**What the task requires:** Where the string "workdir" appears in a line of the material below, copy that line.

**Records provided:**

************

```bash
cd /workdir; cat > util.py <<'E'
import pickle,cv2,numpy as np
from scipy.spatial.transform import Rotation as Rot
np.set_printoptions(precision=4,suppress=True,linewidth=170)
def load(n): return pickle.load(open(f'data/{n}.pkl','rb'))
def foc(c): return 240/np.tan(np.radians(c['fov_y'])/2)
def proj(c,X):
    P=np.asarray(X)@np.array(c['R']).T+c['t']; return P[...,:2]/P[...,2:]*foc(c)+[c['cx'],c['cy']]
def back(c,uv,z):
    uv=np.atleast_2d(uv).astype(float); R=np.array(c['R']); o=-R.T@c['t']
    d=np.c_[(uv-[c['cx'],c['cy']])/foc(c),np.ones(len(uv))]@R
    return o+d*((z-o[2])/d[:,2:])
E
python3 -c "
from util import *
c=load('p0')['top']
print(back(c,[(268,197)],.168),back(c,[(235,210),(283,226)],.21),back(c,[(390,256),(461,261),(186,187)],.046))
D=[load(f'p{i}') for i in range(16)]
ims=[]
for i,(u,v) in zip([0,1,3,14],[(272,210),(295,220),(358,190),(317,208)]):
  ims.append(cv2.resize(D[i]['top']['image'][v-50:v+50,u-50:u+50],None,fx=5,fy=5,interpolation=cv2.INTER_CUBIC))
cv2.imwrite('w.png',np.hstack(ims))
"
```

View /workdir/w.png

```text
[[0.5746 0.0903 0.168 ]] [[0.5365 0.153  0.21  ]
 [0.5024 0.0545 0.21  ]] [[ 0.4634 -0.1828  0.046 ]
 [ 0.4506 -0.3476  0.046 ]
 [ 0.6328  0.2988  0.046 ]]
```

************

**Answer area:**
cd /workdir; cat > util.py <<'E'
View /workdir/w.png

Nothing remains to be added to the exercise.